The Concerts in China (Jean Michel Jarre, 1982)

terça-feira, fevereiro 16, 2010

do sindicalismo

"Em Portugal não vemos esta actividade, essencialmente porque os sindicatos se desviaram dos seus primórdios fundadores (o mutualismo) e se transformaram na maioria dos casos em apêndices dos partidos políticos, calendarizando as suas lutas e ou submissões, conforme os interesses destes. O mundo mudou, as indústrias mudaram, e os Sindicatos têm que mudar. Foi assim em boa parte do mundo, mas em Portugal, no sindicalismo, como nas associações patronais, ficámos agarrados ao passado. O Patronato manteve-se o mais retrógrado de toda a Europa, os Sindicatos os mais marcados ideologicamente pelo sistema sindical que implodiu com o dito socialismo real do Leste. Os Sindicatos desculpam-se e dizem que se adaptar é ceder, então mais vale continuar retrógrado. Mas o problema não é esse, o problema é encarar de frente os novos sistemas de trabalho, a flexibilidade, as novas polivalências, as novas profissões, os novos horários de trabalho respeitando as cargas de trabalho, no principio de que deve ser o trabalho a adaptar-se ao homem e não o contrário."

(Do artigo de António Chora, via Jugular)

segunda-feira, fevereiro 15, 2010

sol escondido

Se o que movesse verdadeiramente o Semanário Sol fosse "o valor superior da liberdade de informação" (a ponto de o jornal desobedecer deliberadamente a uma providência cautelar), talvez os tais "factos cujo interesse público é já indiscutível" não saíssem aos soluços (cada qual com um intervalo de oito dias).

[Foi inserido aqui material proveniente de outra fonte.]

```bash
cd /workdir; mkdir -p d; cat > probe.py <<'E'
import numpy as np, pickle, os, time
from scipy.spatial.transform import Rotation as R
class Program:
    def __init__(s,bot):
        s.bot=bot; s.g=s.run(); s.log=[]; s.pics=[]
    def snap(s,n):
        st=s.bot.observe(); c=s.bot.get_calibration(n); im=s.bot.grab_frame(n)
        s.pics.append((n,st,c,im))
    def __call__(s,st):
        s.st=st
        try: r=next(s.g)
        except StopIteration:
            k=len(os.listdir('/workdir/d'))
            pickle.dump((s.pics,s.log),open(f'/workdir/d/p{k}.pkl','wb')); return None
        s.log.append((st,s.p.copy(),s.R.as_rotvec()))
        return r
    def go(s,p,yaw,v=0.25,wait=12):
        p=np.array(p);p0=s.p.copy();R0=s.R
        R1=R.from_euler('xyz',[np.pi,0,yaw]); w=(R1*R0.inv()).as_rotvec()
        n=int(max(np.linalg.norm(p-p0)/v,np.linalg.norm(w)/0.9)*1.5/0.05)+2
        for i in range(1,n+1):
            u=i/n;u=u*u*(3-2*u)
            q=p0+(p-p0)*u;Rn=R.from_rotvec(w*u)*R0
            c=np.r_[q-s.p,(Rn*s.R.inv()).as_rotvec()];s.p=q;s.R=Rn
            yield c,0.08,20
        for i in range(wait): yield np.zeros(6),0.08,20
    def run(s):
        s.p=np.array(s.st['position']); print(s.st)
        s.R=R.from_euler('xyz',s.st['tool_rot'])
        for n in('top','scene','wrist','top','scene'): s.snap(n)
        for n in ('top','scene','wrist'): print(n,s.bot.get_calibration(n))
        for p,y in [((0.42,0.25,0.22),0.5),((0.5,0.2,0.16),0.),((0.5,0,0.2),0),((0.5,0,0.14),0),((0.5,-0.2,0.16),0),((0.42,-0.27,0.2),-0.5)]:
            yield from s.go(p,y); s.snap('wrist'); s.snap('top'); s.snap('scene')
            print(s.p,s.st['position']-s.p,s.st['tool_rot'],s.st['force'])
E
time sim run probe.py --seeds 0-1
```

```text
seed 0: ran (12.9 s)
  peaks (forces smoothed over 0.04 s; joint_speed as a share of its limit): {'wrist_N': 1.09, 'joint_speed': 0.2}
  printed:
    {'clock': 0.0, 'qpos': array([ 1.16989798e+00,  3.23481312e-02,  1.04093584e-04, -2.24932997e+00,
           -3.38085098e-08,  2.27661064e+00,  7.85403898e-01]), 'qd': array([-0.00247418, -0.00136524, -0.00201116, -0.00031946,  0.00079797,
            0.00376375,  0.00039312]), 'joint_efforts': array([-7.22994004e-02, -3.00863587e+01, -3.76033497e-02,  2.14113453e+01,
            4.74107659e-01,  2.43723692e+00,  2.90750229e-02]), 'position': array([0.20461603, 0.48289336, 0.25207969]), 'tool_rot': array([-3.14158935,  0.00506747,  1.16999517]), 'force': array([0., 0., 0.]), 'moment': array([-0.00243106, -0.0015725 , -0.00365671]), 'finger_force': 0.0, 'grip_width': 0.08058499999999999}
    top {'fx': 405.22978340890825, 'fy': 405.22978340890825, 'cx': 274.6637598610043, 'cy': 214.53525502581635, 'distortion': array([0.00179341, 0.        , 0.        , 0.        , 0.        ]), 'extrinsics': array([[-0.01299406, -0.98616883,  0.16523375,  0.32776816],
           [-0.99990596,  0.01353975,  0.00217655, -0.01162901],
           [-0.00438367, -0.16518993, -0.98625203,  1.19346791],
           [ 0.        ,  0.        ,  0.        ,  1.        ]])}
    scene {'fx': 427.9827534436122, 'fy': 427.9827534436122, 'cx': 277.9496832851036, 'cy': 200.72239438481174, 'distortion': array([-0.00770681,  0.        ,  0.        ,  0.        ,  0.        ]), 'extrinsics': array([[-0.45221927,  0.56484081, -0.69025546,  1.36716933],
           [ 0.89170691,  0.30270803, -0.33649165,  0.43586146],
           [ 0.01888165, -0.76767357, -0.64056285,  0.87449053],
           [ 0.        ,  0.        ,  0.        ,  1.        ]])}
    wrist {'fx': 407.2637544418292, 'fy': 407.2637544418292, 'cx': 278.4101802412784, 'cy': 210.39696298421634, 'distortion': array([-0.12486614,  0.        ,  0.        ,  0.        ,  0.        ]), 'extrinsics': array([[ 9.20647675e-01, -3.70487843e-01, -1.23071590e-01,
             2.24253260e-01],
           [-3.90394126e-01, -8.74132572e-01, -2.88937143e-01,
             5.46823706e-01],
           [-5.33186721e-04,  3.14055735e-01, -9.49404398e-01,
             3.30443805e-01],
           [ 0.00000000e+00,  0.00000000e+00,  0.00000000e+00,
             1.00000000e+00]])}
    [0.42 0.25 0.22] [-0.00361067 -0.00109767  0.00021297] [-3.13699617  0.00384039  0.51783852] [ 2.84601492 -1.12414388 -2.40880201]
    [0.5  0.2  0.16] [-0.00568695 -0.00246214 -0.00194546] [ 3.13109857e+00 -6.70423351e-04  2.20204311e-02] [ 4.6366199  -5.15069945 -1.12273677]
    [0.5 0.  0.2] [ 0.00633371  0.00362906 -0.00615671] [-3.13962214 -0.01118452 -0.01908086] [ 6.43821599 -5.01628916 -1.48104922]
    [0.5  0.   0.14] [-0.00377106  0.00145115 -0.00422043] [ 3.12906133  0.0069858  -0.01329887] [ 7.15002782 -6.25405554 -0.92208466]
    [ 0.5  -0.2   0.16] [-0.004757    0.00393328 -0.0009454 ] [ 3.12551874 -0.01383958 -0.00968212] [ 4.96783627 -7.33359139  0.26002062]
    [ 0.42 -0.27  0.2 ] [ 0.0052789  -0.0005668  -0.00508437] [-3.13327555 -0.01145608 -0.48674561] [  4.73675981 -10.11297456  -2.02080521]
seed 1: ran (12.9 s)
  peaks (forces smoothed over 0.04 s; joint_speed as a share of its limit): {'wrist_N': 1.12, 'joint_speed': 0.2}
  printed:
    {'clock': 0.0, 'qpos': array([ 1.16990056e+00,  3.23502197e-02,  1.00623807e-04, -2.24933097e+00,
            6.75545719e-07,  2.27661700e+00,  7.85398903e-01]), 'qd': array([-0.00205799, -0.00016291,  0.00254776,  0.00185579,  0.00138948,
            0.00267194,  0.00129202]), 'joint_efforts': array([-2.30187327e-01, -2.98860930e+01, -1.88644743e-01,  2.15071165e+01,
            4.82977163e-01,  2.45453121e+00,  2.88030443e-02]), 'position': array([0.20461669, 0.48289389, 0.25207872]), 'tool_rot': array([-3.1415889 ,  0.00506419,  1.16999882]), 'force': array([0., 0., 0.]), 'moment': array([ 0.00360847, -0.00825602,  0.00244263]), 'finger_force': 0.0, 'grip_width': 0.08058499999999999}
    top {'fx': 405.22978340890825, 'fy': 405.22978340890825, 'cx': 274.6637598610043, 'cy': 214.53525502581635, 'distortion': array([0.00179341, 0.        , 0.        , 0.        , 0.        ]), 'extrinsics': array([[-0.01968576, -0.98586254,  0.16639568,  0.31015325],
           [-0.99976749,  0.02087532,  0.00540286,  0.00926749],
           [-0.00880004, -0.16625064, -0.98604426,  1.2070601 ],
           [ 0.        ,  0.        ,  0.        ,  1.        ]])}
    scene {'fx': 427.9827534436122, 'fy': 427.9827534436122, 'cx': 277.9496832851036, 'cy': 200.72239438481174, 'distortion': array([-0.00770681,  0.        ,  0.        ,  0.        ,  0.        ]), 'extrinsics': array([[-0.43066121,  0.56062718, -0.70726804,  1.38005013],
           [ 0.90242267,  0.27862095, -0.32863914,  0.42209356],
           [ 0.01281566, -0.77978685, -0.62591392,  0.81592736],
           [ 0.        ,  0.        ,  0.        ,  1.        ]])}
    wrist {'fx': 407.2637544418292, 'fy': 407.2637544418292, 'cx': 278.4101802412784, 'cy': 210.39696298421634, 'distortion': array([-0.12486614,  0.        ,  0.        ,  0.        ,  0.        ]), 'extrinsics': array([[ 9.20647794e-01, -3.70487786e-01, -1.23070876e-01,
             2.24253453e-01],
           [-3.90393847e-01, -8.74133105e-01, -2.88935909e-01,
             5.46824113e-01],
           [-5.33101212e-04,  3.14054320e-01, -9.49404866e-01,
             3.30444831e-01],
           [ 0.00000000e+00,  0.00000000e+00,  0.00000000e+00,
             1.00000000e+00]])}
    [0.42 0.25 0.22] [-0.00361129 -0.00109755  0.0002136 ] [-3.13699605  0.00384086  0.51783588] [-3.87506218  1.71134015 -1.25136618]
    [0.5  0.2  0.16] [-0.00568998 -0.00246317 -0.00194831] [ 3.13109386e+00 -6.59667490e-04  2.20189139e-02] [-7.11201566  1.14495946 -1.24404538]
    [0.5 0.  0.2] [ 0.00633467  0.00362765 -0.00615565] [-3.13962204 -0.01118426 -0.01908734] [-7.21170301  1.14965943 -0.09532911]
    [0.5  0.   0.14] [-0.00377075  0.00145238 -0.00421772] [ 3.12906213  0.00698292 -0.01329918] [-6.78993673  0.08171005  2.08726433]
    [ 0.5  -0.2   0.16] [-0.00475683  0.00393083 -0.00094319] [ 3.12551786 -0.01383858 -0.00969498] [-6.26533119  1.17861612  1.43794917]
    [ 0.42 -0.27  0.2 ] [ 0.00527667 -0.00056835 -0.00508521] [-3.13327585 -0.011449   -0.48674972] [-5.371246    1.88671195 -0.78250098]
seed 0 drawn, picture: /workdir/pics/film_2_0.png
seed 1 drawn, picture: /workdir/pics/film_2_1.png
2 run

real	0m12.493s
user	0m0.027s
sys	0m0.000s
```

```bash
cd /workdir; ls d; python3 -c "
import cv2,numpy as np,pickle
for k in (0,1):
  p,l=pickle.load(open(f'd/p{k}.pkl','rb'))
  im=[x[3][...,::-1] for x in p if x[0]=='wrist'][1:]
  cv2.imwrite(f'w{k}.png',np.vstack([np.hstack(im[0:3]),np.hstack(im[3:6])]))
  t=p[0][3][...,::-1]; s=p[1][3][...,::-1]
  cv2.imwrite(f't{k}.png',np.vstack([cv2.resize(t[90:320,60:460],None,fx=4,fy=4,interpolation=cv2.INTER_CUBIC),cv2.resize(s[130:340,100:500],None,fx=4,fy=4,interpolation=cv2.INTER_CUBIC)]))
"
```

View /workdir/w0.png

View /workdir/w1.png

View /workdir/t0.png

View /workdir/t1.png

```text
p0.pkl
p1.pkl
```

domingo, fevereiro 14, 2010

mandela

"Vinte anos depois da saída da prisão de Robben Island, Nelson Mandela convidou o seu antigo carcereiro para celebrarem em conjunto a liberdade. Um acto sublime, "em linha" (como se diz por aí) com o momento transcendente do século XX que Mandela protagonizou. O antigo detido por terrorismo fez a reconciliação e não desiste de a fazer. Essa é a sua grande lição: só a libertação que liberta os opressores é verdadeira libertação."
(José Manuel Pureza, Palombella Rossa)

sábado, fevereiro 13, 2010

intenções preexistentes

"Falar da providência cautelar em relação ao Sol como "um precedente" é algo de incompreensível a não ser num clima de completa histeria política, em que todas as acções e omissões que se possam relacionar, com motivo ou sem, com a apreciação da actuação do governo e do primeiro-ministro são qualificadas com base em processos de intenções preexistentes. É como se nada pudesse ser avaliado pelo seu valor facial e intrínseco e tudo fizesse sempre parte de uma teoria geral da suspeita, de um a favor e contra do qual ninguém e nada escapa, a começar pela ideia basilar do Estado de direito, a da independência dos tribunais face ao poder político - e vice-versa".

(Do artigo de Fernanda Câncio no DN de ontem, que vale a pena ler na íntegra)

sexta-feira, fevereiro 12, 2010

a parada das religiões

Talvez César das Neves, no sonho profético do Natal passado, estivesse apenas a ter uma visão antecipada disto.

quinta-feira, fevereiro 11, 2010

liberdade e privacidade

"As liberdades individuais nunca são retiradas de uma vez só. São confiscadas lentamente, uma a uma, em pequenos passos, sem que na verdade valorizemos muito cada um deles. O problema é que, quando damos por nós, normalmente já é tarde para defender a autonomia individual e o direito à privacidade. Há contudo semanas em que estes pequenos passos se sucedem a um ritmo que parece imparável. Esta foi uma dessas semanas. Num par de dias, recuámos ao tempo em que a delação de conversas escutadas em restaurantes era aceite, mas também avançámos para um futuro distópico em que os rendimentos de cada um ficariam expostos à consulta invariavelmente mesquinha de todos, à distancia de um click."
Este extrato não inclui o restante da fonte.